Of course, the Yanomami are not the only ones under threat from the new regime: we all are. The Amazon currently loses nearly 3,000 square miles of jungle forest every year. It is terrifying to contemplate the impact that Bolsonaro’s assault on the area will have on climate change over the next four years of his presidential term.

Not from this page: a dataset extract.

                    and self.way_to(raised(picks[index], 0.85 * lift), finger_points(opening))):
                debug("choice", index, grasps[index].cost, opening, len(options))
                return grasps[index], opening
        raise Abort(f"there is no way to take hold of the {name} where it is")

“In a very real sense, the damage Bolsonaro will do to the environment, he has already done,” a Brazilian friend told me recently. Beyond the legislation turning over the Amazon and its indigenous communities to the Agriculture ministry, beyond the spending cuts and hostile decrees, beyond whatever legal predations are to follow, there is a new sense that any landowner or industrialist who feels like shooting an Indian or two, or clearing a few thousand acres for cattle-ranching, may do so with impunity. Policing the Amazon demands enormous sums of money and unwavering political commitment. Under Bolsonaro, it’s as though all the security cameras have been turned off.

A struggle for survival that has lasted half a millennium may be about to end: some of the last people on earth who look at the world and see a wondrously different reality from the one we perceive are all but defenseless under this new president. And it could be that soon all that will remain of their presence on this earth will be Claudia Andujar’s glorious photographs.

 

Claudia Andujar

Claudia Andujar: Yanomami firing a maloca (which they may do when they migrate or want to get rid of disease, or when an important leader dies), Catrimani, Roraima State, 1976


“Claudia Andujar: A luta Yanomami” (The Yanomami Struggle) was at the Instituto Moreira Salles, São Paulo (IMS Paulista), from December 2018 through April 2019, and will show at the IMS Rio, Rio de Janeiro, from July 20 to November 7. The exhibit will tour to the Fondation Cartier pour l’art contemporain, Paris, running from December 13, 2019, through May 24, 2020.


An earlier version of this essay misspelled the surname of the anthropologist Margaret Mead; it is Mead, not Meade.